May 24, 2007, 01:00 ET from The Topps Company, Inc.

    NEW YORK, May 24 /PRNewswire-FirstCall/ -- The Topps Company, Inc.
 (Nasdaq:   TOPP) announced today that it has received an unsolicited
 indication of interest from The Upper Deck Company to acquire Topps for a
 price of $10.75 per share. Topps had previously received an indication of
 interest for the same amount from Upper Deck as part of the Company's "go
 shop" process under its existing merger agreement with The Tornante Company
 LLC and Madison Dearborn Partners, LLC. The previous indication of interest
 was not pursued by the Topps Board of Directors for a substantial number of
 reasons, including the absence of any information as to whether Upper Deck
 would be capable of financing its proposed acquisition, the risk that the
 transaction would not be consummated due to the failure to obtain the
 necessary regulatory approvals, Upper Deck's unwillingness to assume
 sufficient risk as to the occurrence of such a failure, Upper Deck's
 insistence on limiting its liability in the event of its breach of a
 definitive agreement and certain other issues identified in its indication
 of interest.
     The Company's Board of Directors noted that there are material
 outstanding issues associated with Upper Deck's latest indication of
 interest, including, but not limited to, the availability of committed
 financing for the transaction, the completion of a due diligence review of
 the Company by Upper Deck, Upper Deck's continued unwillingness to
 sufficiently assume the risk associated with a failure to obtain the
 requisite antitrust approval and Upper Deck's continued insistence on
 limiting its liability under any definitive agreement. Upper Deck's present
 indication of interest was accompanied by a highly conditional "highly
 confident" letter from a commercial bank. Included among the conditions to
 the highly confident letter (which was not a commitment to provide
 financing) were the completion of the lender's due diligence review of both
 Upper Deck and Topps, internal bank approvals, the absence of any material
 adverse change to the business or prospects of Upper Deck or Topps, the
 receipt of all third party consents, the absence of certain pending
 litigation and the receipt of certain solvency and other opinions. Many of
 these conditions are absent from the Tornante-Madison Dearborn transaction.
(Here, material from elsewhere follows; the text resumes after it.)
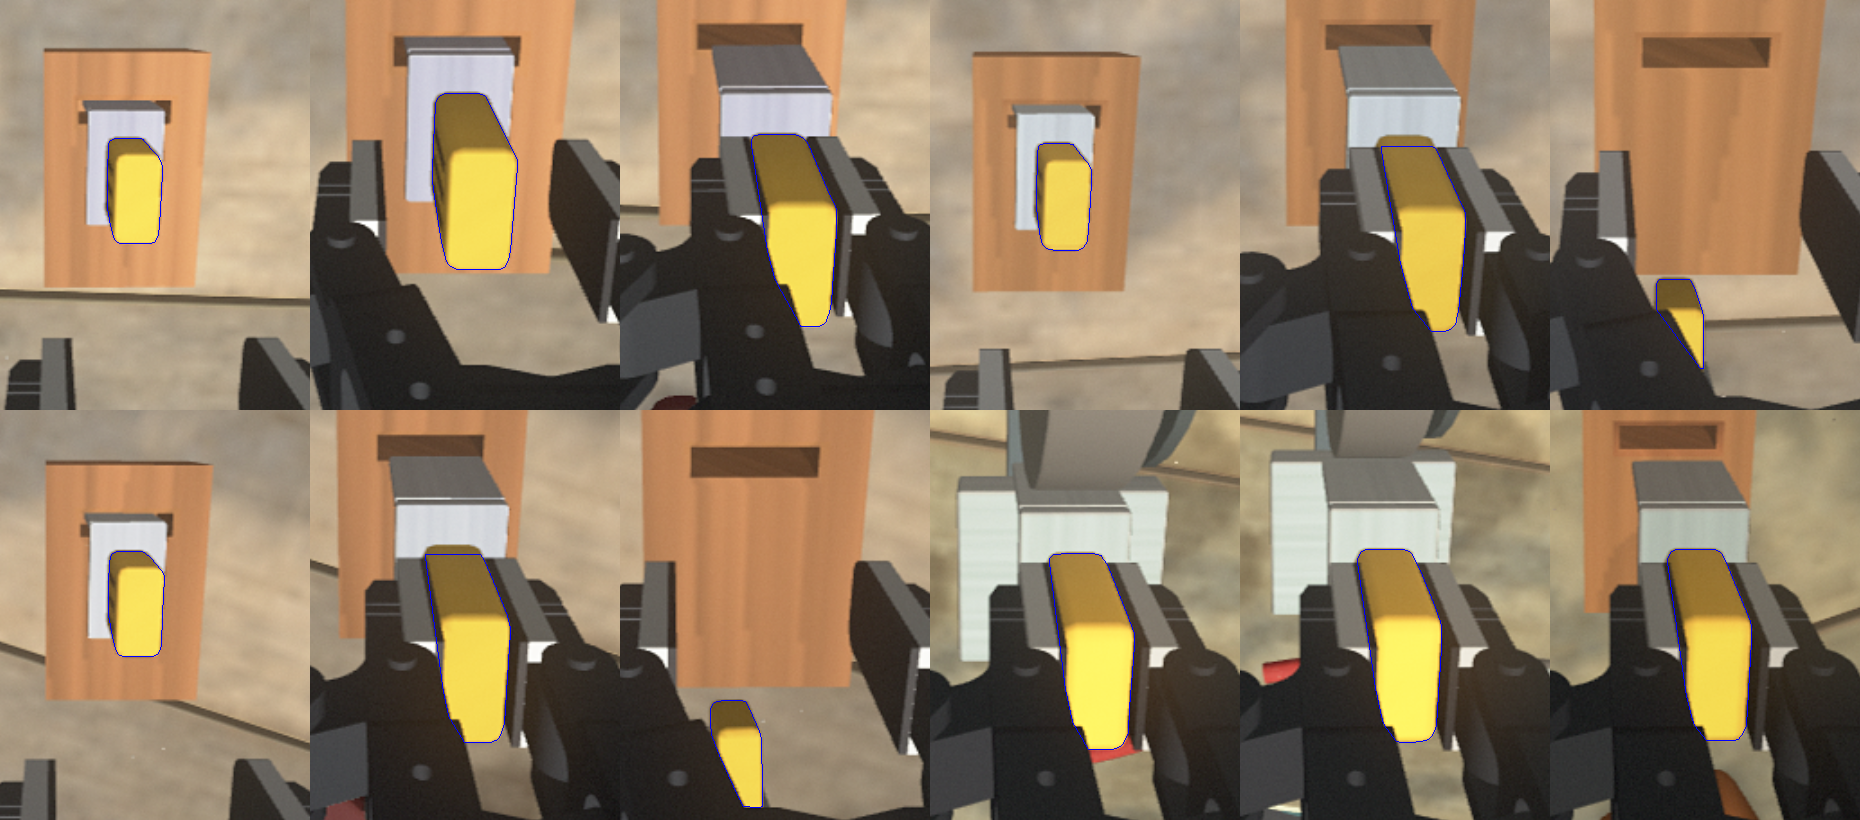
 There can be no assurance that a superior transaction will be reached with
 Upper Deck.
     The Tornante Company LLC and Madison Dearborn have granted the Company
 a waiver under the existing merger agreement to permit the Company and its
 representatives to engage in discussions and negotiations with Upper Deck,
 which the Company intends to do. At this juncture, the Topps Board of
 Directors has not made any determination as to whether Upper Deck's current
 indication of interest either constitutes a superior proposal (within the
 meaning of the existing merger agreement) or may reasonably be expected to
 result in a superior proposal.
     On March 5, 2007, Topps entered into a definitive agreement to be
 acquired by The Tornante Company LLC and Madison Dearborn Partners, LLC for
 $9.75 per share in cash. Under the terms of the merger agreement, Topps
 solicited superior proposals from third parties during the subsequent 40
 days, which expired on Saturday, April 14, 2007. The Topps Board has not
 withdrawn, qualified, modified, changed or amended its recommendation with
 respect to The Tornante Company LLC and Madison Dearborn Partners, LLC
 merger agreement.
     Lehman Brothers Inc. is serving as sole financial advisor to Topps and
 Willkie Farr & Gallagher LLP is serving as legal advisor.
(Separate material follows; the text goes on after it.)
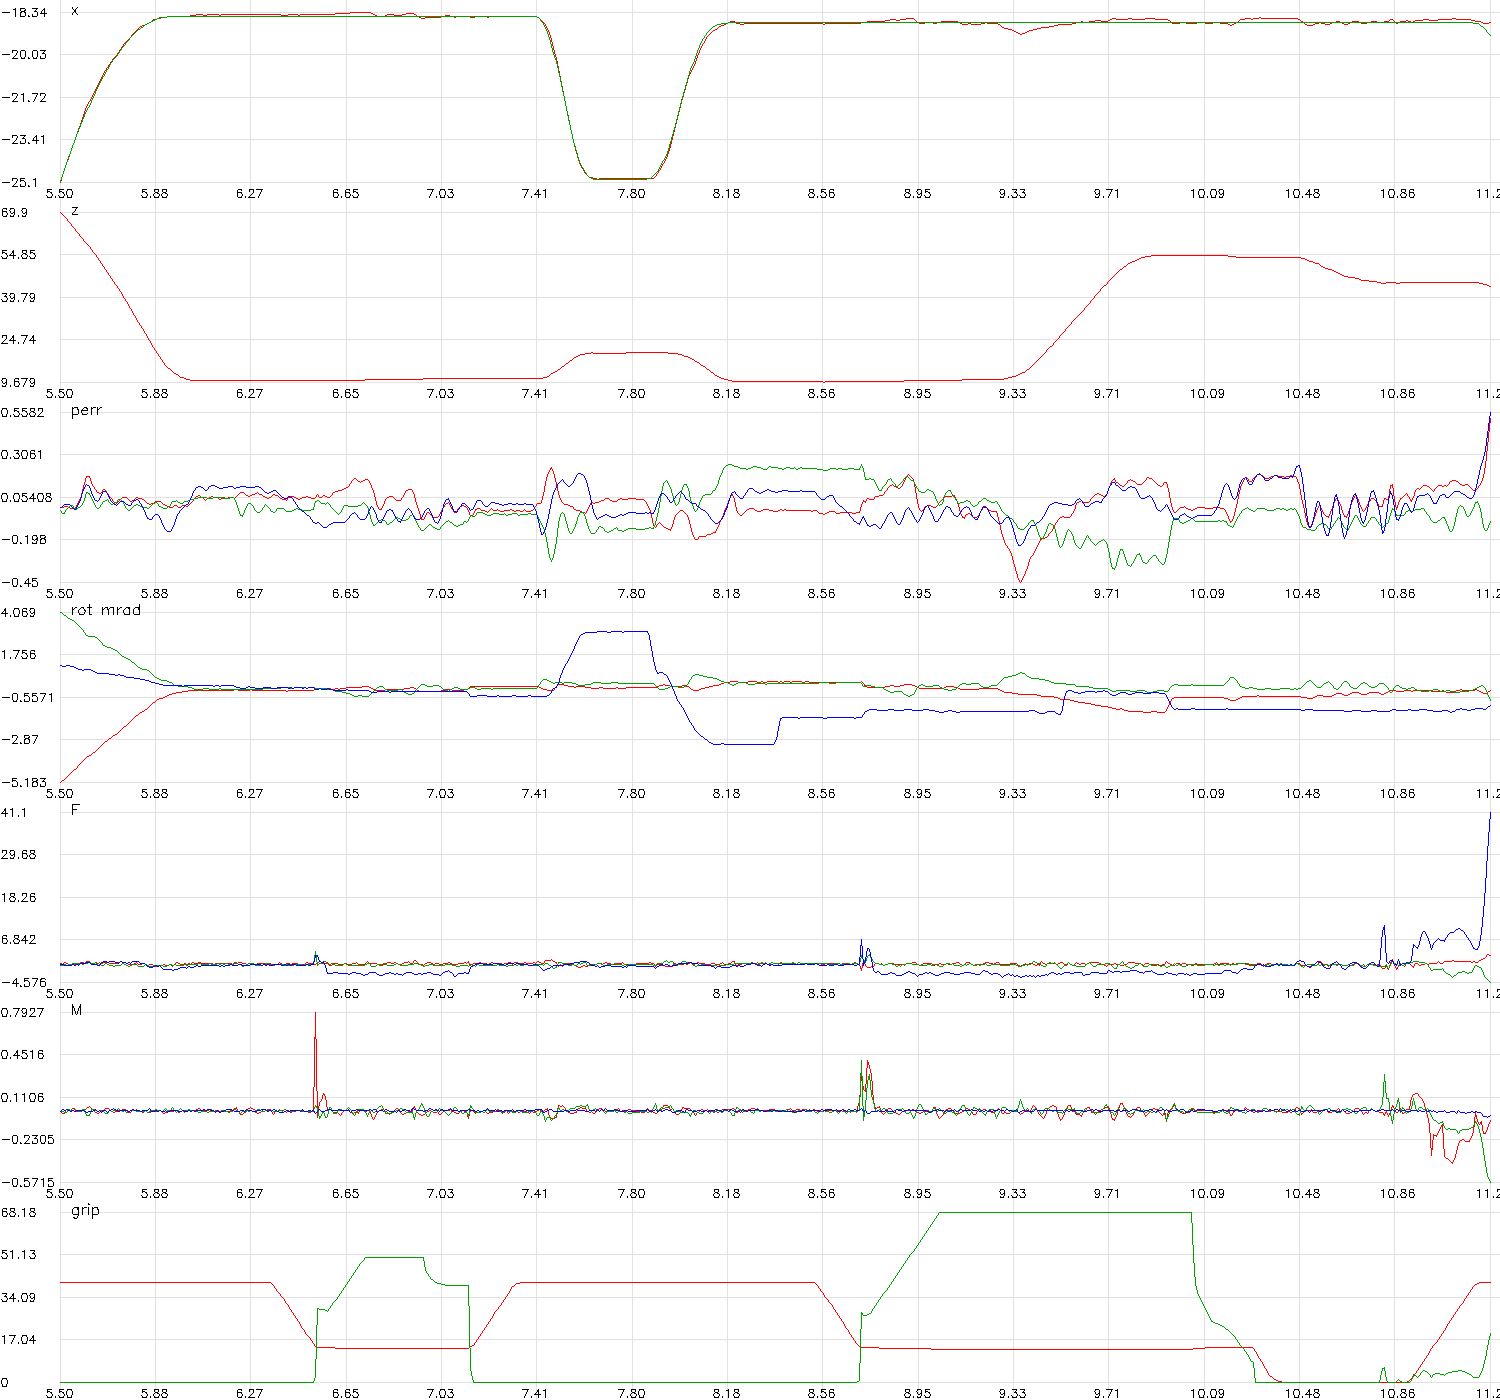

     About The Topps Company, Inc.
     Founded in 1938, Topps is a leading creator and marketer of sports and
 related cards, entertainment products, and distinctive confectionery
 products. Topps entertainment products include Major League Baseball, NFL,
 NBA and other trading cards, sticker album collections, and collectible
 games. The Company's confectionery brands include "Bazooka" bubble gum,
 "Ring Pop," "Push Pop," "Baby Bottle Pop" and "Juicy Drop Pop" lollipops.
 For additional information, visit
     Forward-Looking Statements
     This release contains forward-looking statements pursuant to the safe
 harbor provisions of the Private Securities Litigation Reform Act of 1995.
 Although Topps believes the expectations contained in such forward- looking
 statements are reasonable, it can give no assurance that such expectations
 will prove to be correct. This information may involve risks and
 uncertainties that could cause actual results to differ materially from the
 forward-looking statements. Factors that could cause or contribute to such
 differences include, but are not limited to, factors detailed in Topps'
 Securities and Exchange Commission filings.
     Betsy Brod / Lynn Morgen
     MBS Value Partners, LLC
     Dan Burch / Dan Sullivan
     MacKenzie Partners, Inc.
     212-929-5940 / 1-800-322-2885
     Joele Frank / Sharon Stern
     Joele Frank, Wilkinson Brimmer Katcher

SOURCE The Topps Company, Inc.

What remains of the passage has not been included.